Each directory segment consists of a five-word header plus a number of
entries containing file information. Each segment ends with an
end-of-segment marker.
Figure 3 shows the general format of a volume directory segment.
Figure 3. Volume Directory Segment Format
Table 2. Directory Segment Header Words
Figure 4. Directory Entry Format
The first word of each directory entry is the status word, which describes
the condition of the file identified by that directory entry. The high-order
byte of the status word contains information on the current state
of file. The low-order byte can identify a file class.
Figure 5 shows the format of the status word and
Table 3 describes the contents.
Figure 5. Directory Entry Status Word Format
RT-11 uses three kinds of directory entries to describe the type of
file:
You can think of the three types of entry as describing areas that are
categorized as temporary data, available space on the volume, or permanent
data. The volume directory contains at all times sufficient entries to
describe the entire volume.
A tentative fileis a file that is in the process of
being created. When a program issues the .ENTER programmed request,
for example, it creates a tentative file. The program must issue a
.CLOSE programmed request to make the tentative file permanent. If you
do not eventually close a tentative file, the system deletes it. The
DIR utility program lists tentative files that appear in directories
as UNUSED files.
An empty entry defines an area of the volume that is
available for use. Thus, when you delete a file, you obtain an empty
area. DIR lists an empty area as UNUSED,
followed by its length.
A permanent fileis a tentative file that has been
closed with the .CLOSE programmed request. Permanent files are unique
- that is, only one file can exist with a specific name and file type
on a volume. If another file exists with the same name and type when
the program closes the current tentative file, the monitor deletes the
first file as part of the .CLOSE routine, thus replacing the old file
with the new file. DIR lists permanent files that appear in
directories by their file names, file types, sizes, and creation
dates.
The file class information in the low byte of the status word either
marks a file as having particular characteristics or identifies the
file as a member of a particular group of files. At present, only
one bit is used; the rest are reserved for future use by Digital.
The prefix block bit indicates that the file contains
at least one prefix block. Prefix blocks are optional information
blocks that precede a file's information blocks and begin at logical
block 0 of a file. The utility or application using the prefix blocks
must set bit E.PRE in the status word, create the prefix blocks, and
maintain them. RT-11 provides no special support for prefix blocks.
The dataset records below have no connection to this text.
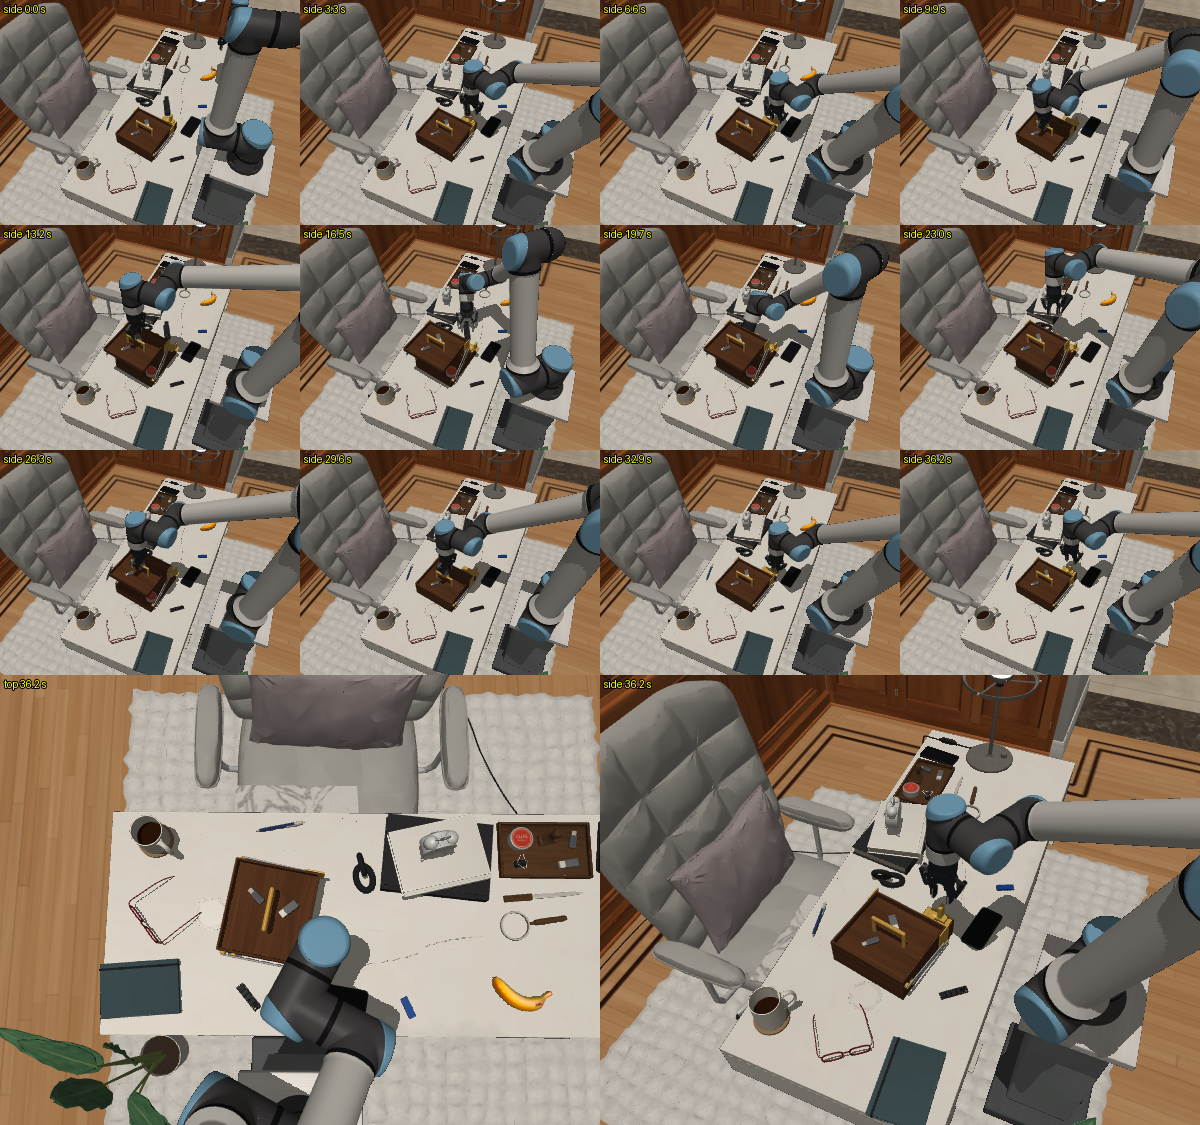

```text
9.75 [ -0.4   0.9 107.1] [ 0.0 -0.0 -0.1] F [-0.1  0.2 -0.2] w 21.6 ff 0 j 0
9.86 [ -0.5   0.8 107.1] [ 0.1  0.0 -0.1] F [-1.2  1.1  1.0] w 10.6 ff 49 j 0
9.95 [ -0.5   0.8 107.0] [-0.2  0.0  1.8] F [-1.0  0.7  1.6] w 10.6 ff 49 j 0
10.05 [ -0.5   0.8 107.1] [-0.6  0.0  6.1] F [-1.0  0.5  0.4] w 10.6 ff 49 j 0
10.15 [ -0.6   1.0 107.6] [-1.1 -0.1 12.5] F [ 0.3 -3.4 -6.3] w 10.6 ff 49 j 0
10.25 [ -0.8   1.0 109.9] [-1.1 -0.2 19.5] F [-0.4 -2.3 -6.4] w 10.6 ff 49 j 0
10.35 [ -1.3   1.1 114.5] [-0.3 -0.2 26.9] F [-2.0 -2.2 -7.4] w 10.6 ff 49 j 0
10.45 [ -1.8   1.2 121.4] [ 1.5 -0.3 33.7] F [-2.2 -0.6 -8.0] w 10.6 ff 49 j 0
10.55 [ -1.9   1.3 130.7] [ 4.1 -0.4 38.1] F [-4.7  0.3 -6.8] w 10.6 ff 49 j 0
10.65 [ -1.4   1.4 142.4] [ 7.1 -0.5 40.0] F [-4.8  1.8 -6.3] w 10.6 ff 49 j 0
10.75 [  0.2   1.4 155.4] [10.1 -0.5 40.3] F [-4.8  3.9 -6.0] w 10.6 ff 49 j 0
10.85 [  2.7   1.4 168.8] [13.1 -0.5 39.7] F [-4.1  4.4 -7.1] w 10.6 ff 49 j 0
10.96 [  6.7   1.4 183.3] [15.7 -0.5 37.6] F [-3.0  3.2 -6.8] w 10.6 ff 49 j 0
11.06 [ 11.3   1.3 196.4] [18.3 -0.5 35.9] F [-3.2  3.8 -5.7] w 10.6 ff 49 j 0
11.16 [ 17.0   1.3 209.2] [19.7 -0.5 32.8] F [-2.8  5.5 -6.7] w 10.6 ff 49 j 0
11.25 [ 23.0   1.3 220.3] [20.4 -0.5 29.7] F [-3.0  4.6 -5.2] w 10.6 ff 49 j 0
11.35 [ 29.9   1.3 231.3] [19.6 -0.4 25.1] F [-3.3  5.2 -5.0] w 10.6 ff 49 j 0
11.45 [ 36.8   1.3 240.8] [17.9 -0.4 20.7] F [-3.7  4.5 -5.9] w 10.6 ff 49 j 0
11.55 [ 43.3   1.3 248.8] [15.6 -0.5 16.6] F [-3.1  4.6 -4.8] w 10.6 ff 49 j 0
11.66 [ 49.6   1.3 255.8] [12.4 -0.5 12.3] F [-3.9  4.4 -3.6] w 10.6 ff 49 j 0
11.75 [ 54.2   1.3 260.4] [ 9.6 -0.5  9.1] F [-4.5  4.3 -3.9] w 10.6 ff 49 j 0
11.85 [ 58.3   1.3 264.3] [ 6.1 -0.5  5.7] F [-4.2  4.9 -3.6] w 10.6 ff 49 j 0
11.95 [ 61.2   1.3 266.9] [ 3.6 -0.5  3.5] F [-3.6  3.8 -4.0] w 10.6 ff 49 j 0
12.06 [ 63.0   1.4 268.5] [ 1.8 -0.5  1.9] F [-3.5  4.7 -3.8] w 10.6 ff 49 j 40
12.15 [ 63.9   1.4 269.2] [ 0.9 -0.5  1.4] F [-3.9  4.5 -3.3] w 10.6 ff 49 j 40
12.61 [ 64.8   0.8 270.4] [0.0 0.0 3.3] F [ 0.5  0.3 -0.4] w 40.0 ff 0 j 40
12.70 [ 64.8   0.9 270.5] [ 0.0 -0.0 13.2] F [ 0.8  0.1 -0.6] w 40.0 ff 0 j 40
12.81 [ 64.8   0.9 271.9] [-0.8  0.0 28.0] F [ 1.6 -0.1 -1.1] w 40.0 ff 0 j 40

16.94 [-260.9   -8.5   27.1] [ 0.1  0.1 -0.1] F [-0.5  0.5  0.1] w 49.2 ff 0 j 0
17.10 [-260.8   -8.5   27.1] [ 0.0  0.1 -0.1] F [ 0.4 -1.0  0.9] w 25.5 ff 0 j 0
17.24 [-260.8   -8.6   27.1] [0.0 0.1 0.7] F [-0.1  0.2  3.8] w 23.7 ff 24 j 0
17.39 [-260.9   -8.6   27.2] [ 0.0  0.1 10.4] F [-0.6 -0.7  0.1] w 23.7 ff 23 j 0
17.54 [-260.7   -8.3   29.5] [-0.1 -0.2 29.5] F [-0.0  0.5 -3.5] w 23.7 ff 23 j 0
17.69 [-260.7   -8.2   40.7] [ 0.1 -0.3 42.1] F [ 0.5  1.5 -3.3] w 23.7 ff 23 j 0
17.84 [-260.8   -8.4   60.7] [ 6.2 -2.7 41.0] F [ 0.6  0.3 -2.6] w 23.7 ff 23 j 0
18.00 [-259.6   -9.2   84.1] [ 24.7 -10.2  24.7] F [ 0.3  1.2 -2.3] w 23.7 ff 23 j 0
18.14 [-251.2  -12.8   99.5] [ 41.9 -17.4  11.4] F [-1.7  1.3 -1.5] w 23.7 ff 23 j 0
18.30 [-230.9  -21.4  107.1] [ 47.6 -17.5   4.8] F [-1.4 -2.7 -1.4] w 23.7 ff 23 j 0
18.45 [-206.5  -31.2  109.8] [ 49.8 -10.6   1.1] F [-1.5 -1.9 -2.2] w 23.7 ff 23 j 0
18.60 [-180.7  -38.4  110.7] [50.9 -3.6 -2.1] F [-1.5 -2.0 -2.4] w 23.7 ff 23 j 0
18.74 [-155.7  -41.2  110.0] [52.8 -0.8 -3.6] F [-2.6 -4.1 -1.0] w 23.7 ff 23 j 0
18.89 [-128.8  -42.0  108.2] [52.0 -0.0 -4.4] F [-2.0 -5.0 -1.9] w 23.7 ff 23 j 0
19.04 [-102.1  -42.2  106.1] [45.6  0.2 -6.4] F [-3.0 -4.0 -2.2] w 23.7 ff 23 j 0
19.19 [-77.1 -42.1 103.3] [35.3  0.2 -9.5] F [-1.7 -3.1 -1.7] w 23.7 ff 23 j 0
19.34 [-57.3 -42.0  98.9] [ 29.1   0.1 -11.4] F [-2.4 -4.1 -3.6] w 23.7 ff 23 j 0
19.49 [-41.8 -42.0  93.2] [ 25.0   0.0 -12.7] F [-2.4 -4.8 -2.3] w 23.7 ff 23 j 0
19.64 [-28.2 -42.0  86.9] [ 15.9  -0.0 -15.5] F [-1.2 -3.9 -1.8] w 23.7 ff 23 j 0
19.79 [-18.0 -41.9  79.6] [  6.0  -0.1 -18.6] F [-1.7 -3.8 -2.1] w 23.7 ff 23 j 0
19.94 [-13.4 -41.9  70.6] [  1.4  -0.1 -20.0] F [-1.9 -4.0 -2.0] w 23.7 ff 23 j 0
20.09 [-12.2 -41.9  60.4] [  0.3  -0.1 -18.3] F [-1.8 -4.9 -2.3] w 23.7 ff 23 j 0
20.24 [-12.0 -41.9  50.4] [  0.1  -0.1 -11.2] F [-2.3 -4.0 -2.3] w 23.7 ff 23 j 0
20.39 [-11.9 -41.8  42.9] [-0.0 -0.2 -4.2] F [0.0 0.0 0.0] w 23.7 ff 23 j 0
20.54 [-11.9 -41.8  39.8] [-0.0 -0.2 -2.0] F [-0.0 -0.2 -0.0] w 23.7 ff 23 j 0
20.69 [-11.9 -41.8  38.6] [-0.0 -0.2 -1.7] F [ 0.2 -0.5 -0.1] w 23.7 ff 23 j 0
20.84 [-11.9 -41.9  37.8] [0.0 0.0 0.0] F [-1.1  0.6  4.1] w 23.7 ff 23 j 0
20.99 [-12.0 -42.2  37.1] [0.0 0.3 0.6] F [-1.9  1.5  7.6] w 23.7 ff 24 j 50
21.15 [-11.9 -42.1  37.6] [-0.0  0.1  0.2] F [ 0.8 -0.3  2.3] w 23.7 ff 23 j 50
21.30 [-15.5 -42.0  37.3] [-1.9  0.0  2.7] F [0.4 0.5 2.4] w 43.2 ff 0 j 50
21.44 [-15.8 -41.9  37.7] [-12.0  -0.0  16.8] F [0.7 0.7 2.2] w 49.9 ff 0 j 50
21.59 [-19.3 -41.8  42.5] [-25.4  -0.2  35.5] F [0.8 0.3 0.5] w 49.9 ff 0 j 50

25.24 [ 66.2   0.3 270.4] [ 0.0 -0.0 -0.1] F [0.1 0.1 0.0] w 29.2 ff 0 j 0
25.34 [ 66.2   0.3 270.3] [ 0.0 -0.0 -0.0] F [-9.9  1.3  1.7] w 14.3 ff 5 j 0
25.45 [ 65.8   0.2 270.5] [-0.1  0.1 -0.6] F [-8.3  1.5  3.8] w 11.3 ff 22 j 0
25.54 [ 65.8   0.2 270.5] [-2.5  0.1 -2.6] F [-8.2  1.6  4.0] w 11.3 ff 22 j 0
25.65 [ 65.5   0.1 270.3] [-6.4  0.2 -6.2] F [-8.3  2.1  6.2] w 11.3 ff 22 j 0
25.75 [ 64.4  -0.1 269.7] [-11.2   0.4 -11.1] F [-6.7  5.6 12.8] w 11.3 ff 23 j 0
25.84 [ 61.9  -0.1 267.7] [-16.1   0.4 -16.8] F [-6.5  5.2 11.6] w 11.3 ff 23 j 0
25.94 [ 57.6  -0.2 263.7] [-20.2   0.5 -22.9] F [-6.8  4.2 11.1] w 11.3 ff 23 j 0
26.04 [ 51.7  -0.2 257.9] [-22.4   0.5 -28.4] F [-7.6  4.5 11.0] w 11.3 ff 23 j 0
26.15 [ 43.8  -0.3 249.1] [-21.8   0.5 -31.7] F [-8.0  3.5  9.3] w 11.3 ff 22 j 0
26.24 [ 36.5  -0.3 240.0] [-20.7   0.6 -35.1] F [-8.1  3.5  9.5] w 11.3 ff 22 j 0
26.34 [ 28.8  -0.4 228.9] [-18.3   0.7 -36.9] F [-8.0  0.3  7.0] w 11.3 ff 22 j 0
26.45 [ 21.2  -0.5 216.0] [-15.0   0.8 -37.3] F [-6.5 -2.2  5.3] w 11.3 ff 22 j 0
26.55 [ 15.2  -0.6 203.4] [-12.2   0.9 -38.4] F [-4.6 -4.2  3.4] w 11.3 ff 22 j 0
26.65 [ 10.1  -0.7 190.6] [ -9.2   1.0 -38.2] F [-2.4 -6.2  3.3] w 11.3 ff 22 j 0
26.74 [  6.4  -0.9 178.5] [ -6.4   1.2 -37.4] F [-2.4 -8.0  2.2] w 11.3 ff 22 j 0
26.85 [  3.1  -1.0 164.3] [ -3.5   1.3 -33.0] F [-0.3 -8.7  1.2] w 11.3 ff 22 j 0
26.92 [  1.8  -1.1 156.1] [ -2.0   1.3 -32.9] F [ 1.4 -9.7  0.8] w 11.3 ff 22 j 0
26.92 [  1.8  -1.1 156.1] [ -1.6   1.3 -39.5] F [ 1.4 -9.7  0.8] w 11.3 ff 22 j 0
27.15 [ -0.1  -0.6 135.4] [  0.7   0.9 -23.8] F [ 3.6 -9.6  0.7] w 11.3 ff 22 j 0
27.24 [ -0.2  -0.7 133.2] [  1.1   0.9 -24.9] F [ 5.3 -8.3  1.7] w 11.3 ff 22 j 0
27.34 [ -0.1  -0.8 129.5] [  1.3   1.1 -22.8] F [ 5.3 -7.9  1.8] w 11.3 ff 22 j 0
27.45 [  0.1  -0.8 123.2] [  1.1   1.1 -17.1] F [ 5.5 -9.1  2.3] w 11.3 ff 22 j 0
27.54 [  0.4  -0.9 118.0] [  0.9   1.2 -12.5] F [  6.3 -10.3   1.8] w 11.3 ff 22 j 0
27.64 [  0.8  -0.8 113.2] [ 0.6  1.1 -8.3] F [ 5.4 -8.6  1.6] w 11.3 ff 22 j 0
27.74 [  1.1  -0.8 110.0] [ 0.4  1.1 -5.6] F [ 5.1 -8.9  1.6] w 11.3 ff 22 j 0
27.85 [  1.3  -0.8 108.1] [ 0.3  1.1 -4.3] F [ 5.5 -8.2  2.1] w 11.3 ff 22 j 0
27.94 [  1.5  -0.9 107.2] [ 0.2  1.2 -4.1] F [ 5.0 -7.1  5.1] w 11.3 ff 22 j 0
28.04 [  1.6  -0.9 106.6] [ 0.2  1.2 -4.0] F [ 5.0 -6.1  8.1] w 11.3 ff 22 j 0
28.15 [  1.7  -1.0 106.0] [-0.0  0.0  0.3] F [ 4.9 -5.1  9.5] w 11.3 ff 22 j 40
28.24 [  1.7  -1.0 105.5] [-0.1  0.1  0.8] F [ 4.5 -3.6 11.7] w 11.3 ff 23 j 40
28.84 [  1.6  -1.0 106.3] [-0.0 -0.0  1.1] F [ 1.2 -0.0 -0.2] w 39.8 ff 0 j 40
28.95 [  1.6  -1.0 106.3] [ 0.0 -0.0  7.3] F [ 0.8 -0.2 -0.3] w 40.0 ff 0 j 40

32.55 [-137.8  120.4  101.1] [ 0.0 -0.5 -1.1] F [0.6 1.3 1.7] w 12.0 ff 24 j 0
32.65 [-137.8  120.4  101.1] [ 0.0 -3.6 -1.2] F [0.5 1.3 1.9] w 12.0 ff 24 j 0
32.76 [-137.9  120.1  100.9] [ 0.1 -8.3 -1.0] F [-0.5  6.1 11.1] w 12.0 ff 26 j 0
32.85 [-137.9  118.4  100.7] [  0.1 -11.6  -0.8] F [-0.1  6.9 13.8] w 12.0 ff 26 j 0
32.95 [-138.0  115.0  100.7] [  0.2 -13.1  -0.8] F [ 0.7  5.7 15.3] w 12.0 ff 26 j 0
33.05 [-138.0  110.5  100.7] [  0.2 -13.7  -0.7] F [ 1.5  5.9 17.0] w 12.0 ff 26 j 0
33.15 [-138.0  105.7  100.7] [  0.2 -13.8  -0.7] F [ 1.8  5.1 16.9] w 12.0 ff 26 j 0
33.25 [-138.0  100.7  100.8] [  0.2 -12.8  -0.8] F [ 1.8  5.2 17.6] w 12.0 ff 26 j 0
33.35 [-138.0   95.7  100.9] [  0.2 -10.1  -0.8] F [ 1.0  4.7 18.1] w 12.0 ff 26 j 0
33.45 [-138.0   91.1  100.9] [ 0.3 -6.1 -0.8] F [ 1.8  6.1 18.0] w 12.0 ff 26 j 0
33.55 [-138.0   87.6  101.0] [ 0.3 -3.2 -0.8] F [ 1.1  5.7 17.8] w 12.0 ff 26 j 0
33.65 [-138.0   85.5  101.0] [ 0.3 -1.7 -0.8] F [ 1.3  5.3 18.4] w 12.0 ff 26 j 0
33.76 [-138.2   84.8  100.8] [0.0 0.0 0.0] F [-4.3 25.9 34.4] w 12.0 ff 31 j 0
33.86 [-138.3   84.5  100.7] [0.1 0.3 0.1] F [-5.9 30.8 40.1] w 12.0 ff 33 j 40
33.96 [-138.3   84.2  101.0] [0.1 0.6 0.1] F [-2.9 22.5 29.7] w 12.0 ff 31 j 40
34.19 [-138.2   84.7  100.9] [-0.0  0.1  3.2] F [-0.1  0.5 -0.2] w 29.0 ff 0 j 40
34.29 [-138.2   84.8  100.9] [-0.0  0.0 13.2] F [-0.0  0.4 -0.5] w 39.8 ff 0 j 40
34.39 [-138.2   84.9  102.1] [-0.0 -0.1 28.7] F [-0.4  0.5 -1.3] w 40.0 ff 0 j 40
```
Any utility that needs to store information about a file with the file
can use prefix blocks. All previous and
current utilities and applications can continue to read and write
files without regard for prefix block functionality. Prefix block
functionality need not concern you unless you write an application
that uses it.
The structure of prefix blocks reserved for use by RT-11 and
the recommended structure for user applications is as follows:
The high bit of the high byte indicates whether the prefix blocks were
created by distributed RT-11 software of a user application. If the
high bit is clear
Table 3
lists the valid values for the bytes of the status word and their
meanings. All undefined bits in the directory entry status word remain
reserved for Digital.
Table 3. Directory Entry Status Word Values
The second, third, and fourth words in a directory entry contain the
file name and file type in Radix-50. For empty area,
RT-11 normally ignores these words. However, the DIR /Q
option (or the
monitor DIRECTORY command with the /DELETED
option) lists the names and file types of deleted files.
The fifth word in a directory entry contains the total file length, which
consists of the number of blocks the file occupies on the volume. Attempts
to read or write outside the limits of the file result in an end-of-file
error.
The sixth word in a directory entry contains the channel number and
sometimes the job number as well. RT-11 uses this information only for
tentative files. A tentative file is associated with a job in one of two
ways, depending on which RT-11 monitor is running.
In the SJ environment, the low byte of the sixth word of the entry holds
the channel number on which the file is open. This number enables the
monitor to locate the correct tentative file for the channel when a program
issues the .CLOSE programmed request.
The low byte of the sixth word
of the directory entry contains the channel number. The high
byte of the sixth word contains the number of the job that is opening the
file. The job number is required to identify the correct tentative file
during the .CLOSE operation. It is also necessary
because several jobs can have files open using the same channel number.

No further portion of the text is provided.